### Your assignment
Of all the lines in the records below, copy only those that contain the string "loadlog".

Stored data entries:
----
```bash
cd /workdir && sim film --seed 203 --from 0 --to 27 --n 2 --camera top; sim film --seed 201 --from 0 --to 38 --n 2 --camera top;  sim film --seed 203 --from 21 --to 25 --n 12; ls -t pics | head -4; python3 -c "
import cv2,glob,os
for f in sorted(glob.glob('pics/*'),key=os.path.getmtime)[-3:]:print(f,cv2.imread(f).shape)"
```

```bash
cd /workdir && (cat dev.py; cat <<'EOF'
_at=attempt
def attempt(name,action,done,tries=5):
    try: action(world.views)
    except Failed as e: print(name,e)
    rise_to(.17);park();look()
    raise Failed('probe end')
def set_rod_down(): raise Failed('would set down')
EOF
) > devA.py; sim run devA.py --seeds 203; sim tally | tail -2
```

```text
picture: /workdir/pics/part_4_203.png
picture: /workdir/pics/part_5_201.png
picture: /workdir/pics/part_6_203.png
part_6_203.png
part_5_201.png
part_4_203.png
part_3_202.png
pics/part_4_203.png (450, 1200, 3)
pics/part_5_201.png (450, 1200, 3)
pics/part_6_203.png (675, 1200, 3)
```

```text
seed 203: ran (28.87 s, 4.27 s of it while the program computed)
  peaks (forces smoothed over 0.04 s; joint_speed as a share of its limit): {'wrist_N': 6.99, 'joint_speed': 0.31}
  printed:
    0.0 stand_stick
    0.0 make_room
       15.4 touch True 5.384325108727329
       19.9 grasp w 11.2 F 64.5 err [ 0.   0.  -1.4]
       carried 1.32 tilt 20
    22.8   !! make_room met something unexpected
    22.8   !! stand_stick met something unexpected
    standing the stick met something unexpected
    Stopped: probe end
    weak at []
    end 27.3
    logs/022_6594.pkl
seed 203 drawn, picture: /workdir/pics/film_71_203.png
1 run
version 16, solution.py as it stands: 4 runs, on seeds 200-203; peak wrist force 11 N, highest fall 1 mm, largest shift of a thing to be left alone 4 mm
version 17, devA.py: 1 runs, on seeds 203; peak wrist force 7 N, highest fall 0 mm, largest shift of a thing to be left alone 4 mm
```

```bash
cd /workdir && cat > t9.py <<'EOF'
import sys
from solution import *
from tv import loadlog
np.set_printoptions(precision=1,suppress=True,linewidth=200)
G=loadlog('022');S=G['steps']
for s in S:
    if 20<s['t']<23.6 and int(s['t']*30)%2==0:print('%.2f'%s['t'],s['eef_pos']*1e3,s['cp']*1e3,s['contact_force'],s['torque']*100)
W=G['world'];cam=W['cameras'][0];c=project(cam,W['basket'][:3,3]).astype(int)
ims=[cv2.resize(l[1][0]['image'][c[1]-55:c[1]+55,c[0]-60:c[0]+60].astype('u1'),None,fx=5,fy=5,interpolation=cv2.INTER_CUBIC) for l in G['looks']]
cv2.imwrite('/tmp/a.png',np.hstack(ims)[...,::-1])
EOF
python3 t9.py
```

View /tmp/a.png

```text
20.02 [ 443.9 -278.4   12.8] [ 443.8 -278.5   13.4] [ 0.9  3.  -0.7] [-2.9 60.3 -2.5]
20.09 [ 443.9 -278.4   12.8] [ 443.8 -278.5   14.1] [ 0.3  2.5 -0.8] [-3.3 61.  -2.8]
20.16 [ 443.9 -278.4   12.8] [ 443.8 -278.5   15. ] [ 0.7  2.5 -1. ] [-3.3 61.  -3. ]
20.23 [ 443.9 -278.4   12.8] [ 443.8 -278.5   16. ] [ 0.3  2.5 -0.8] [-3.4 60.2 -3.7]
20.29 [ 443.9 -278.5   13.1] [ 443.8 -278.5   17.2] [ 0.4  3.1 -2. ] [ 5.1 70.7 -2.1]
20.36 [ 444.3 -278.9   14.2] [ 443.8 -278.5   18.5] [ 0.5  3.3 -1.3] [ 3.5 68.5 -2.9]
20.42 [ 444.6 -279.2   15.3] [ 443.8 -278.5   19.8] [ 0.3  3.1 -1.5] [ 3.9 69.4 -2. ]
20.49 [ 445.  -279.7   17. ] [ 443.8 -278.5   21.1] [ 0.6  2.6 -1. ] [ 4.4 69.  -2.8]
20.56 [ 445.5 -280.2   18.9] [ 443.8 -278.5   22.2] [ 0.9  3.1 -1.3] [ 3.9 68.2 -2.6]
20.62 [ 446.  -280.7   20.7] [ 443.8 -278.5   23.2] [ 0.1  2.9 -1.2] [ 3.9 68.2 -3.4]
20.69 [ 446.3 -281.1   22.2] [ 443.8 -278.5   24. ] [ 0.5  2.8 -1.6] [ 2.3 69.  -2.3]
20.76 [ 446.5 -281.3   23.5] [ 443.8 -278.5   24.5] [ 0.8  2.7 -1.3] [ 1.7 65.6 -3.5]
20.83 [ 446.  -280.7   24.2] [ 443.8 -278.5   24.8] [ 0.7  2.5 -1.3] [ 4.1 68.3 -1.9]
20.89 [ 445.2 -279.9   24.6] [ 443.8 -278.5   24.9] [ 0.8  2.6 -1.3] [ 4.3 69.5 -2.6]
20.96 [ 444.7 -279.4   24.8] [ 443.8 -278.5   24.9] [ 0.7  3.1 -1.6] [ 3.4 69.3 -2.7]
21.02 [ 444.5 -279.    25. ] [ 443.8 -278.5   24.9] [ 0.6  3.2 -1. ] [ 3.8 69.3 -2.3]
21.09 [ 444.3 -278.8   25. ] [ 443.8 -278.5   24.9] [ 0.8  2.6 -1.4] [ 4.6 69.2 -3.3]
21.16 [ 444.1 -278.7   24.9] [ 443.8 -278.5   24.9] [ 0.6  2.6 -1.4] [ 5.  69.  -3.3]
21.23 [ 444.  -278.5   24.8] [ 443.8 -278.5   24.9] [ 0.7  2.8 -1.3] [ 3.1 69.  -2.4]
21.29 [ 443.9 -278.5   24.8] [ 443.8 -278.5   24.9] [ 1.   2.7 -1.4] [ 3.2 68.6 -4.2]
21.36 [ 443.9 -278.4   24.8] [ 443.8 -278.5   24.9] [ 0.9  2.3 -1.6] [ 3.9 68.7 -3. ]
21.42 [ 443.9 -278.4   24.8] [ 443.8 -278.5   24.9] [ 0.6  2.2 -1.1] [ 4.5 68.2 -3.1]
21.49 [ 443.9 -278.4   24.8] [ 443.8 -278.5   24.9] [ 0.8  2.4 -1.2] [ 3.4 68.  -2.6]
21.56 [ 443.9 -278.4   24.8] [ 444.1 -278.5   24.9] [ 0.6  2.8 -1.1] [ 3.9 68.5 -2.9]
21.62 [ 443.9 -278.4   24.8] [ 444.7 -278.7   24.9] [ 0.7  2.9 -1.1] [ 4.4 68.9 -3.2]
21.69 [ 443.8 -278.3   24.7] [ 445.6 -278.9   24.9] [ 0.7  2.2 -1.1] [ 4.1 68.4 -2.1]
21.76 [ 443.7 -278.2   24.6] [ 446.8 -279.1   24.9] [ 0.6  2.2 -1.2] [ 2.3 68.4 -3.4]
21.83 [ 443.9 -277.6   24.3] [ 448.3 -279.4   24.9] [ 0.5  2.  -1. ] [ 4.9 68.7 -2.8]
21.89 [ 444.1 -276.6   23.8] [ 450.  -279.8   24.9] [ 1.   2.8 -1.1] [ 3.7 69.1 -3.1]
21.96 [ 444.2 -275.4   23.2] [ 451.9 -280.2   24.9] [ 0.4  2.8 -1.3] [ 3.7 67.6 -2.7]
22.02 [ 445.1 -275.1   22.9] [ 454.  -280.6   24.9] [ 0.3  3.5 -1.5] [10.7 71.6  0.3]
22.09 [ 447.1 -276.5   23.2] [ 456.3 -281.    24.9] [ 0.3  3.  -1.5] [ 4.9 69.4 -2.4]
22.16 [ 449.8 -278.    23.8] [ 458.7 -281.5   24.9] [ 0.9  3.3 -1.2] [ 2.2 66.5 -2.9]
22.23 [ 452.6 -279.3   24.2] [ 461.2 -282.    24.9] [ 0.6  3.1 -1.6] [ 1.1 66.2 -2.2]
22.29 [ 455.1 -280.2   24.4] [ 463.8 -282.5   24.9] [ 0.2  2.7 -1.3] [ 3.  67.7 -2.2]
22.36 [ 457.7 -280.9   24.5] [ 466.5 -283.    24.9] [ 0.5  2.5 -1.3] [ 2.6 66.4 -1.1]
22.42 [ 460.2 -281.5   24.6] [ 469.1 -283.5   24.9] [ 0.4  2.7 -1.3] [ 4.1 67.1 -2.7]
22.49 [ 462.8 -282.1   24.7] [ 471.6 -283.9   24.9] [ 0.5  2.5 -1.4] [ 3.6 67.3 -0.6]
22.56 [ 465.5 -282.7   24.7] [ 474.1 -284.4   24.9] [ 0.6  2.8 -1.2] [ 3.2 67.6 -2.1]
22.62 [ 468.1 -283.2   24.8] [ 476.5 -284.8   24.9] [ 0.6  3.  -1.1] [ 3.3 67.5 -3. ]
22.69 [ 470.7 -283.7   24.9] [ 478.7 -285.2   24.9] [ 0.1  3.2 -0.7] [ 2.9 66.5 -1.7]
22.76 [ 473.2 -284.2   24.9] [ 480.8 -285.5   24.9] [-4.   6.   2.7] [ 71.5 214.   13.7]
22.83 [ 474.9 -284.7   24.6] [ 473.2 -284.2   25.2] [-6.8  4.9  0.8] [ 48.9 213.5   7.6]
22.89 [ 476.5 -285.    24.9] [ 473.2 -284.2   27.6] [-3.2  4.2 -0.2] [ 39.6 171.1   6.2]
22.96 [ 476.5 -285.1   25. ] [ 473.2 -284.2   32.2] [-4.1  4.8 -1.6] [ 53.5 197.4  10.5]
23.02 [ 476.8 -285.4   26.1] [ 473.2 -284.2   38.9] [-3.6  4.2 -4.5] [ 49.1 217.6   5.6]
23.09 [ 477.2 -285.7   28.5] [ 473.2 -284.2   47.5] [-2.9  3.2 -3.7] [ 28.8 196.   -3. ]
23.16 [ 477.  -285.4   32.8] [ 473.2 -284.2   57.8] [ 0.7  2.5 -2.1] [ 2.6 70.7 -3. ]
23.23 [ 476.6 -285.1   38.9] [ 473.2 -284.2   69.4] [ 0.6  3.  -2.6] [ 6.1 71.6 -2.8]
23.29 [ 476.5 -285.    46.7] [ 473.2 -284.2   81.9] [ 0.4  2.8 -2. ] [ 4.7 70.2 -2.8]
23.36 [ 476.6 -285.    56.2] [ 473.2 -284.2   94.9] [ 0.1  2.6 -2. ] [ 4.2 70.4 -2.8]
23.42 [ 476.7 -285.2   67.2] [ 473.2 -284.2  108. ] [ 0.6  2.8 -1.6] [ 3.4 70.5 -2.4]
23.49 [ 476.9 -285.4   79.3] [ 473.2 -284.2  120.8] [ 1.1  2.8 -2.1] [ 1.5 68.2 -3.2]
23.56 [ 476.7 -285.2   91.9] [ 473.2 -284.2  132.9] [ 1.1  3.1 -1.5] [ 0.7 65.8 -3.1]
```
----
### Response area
from tv import loadlog
G=loadlog('022');S=G['steps']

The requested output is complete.